Charged: What’s the price of one EV ARC?

Desmond: They start at $59,400. And remember that’s an all-in price, no construction, no permit process, and you’ll never get a utility bill. The average selling price is probably about $65,000. And the difference is that we put differing levels of battery storage in the products depending on what the customer’s needs are. Some customers need more battery storage than others.

So, let’s say average selling price is $65,000. And in almost every instance where we’ve deployed across the US and even a little bit internationally, that was less than the cost of trenching, concrete work, planning, permitting, electrical infrastructure and everything else that would’ve been required to put the chargers where we were deployed. And then the unit of energy thereafter is zero.
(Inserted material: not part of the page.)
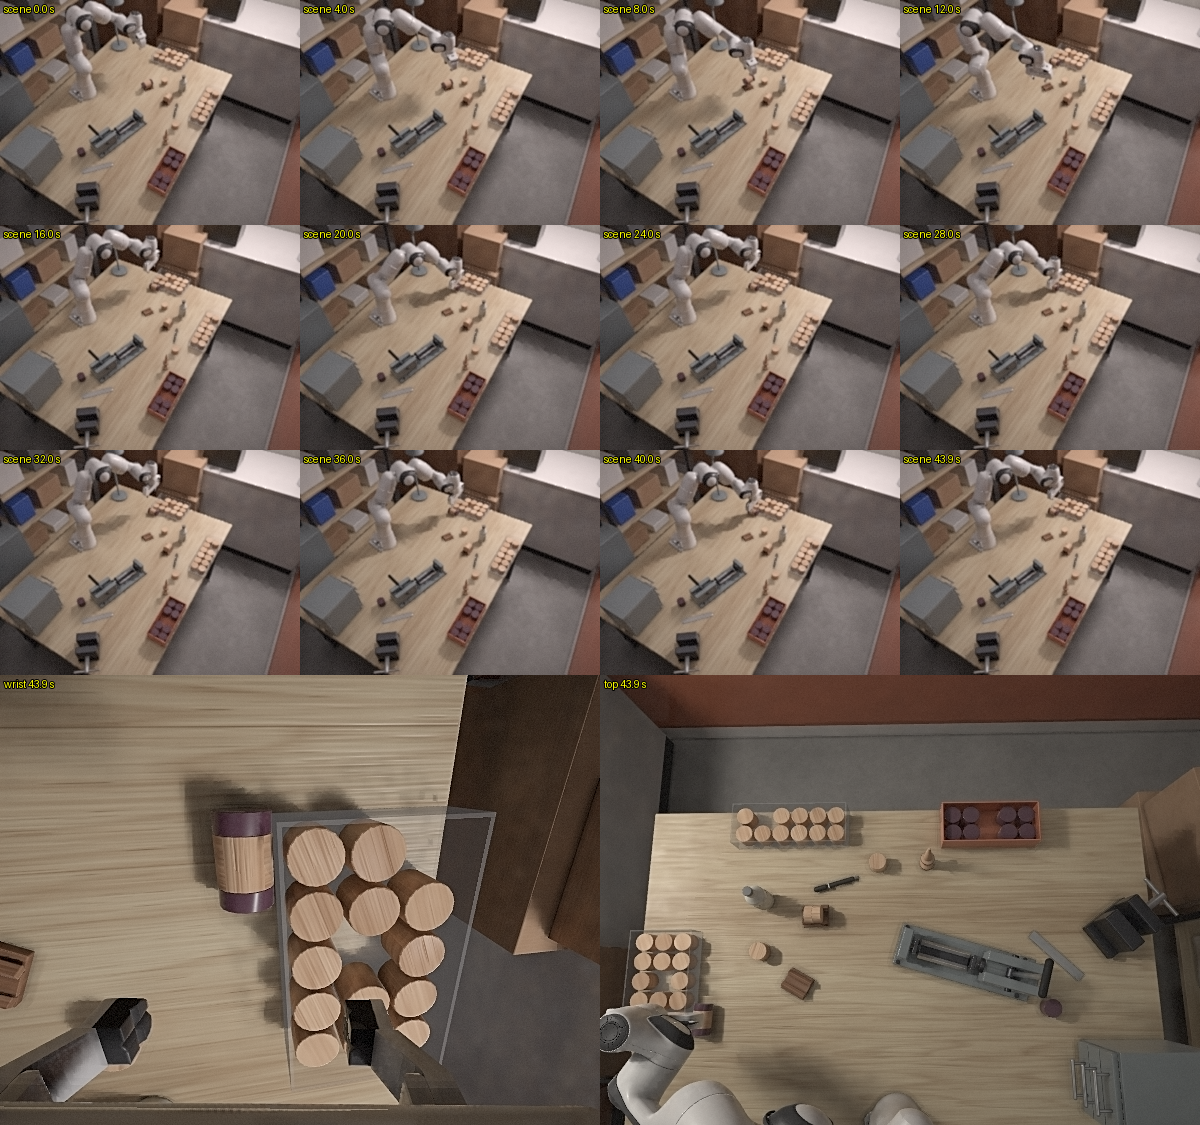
Charged: Tell me about disaster relief, because we just had a big hurricane here in Florida. I was down in Lee County a while ago, trying to help out. I understand that you have three EV ARCs deployed in Florida right now.

Desmond: Yes. The fact is, whether we like it or not, these types of events are becoming more frequent and more severe, so we made some significant improvements to the EV ARC over the last couple of years. Previously, our electronics and our battery storage were mounted at ground level in an enclosure, which is common in the industry. We have migrated all of that into the canopy, which tracks and follows the sun, so now anything that matters on the EV ARC is 9.5 feet above grade. We can survive an inundation of 9.5 feet without any ill effects to the product at all.
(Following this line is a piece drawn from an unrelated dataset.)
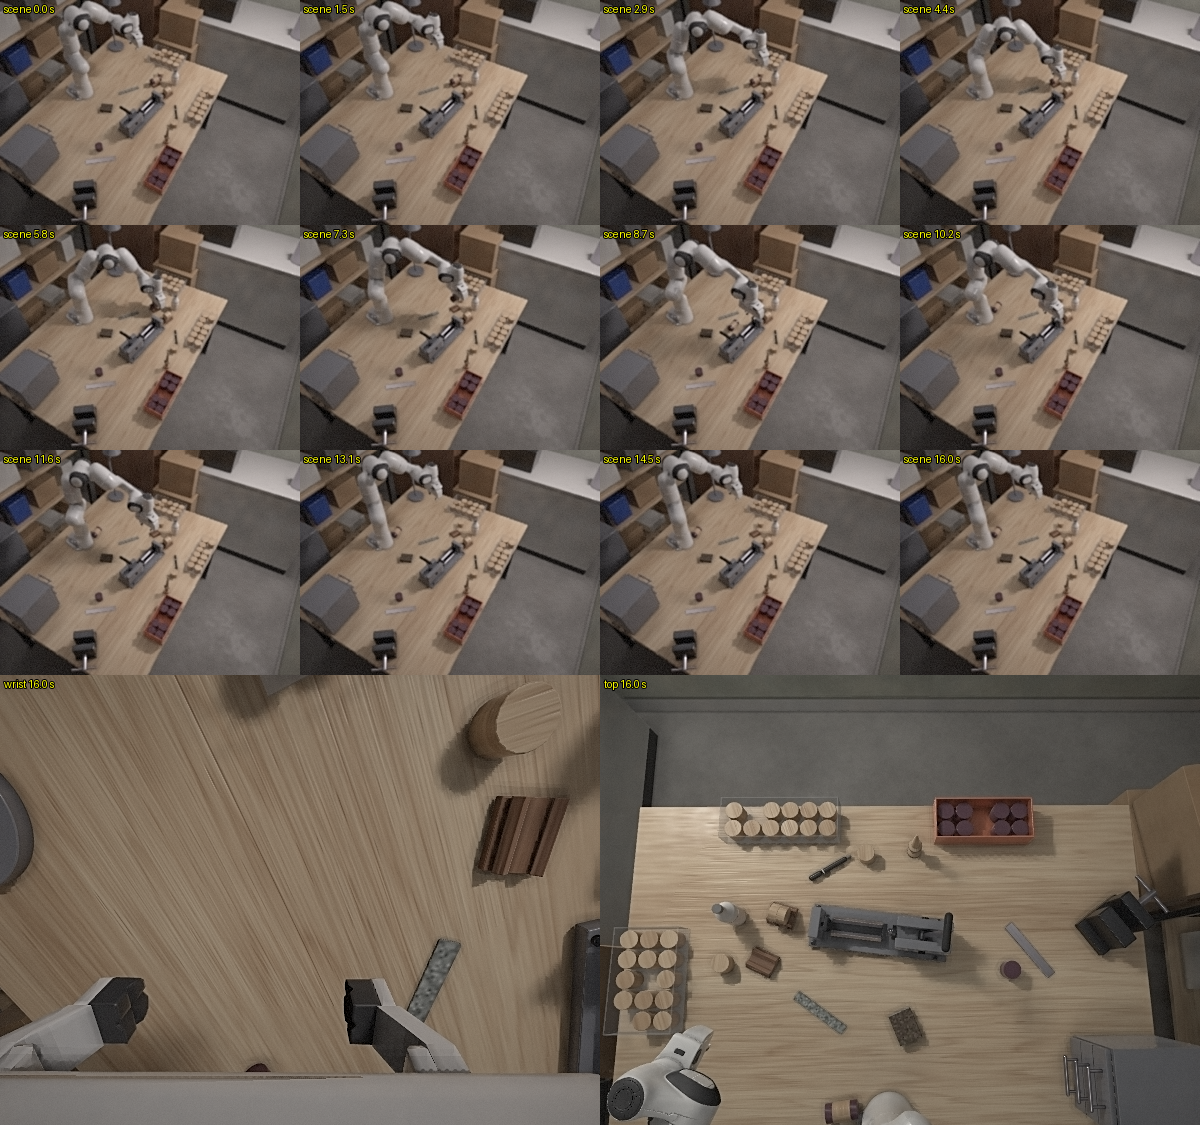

Furthermore, the product is currently independently rated for 125 mph wind speeds, and we’ll soon be rated for 150. But here’s the good news: We were in the Caribbean for Irma and Maria, and our products in those storms survived Category 5, 185 mph winds. It’s fantastically robust.

In disasters, the first thing you lose is grid power. We also have emergency power panels built into the units and those are also 10 feet above grade. So first responders, EMS, police can come and connect life-saving equipment to that emergency power panel—not just charge their vehicles, but also take power off the units to do other things like running ventilation, medical equipment, radios and other things.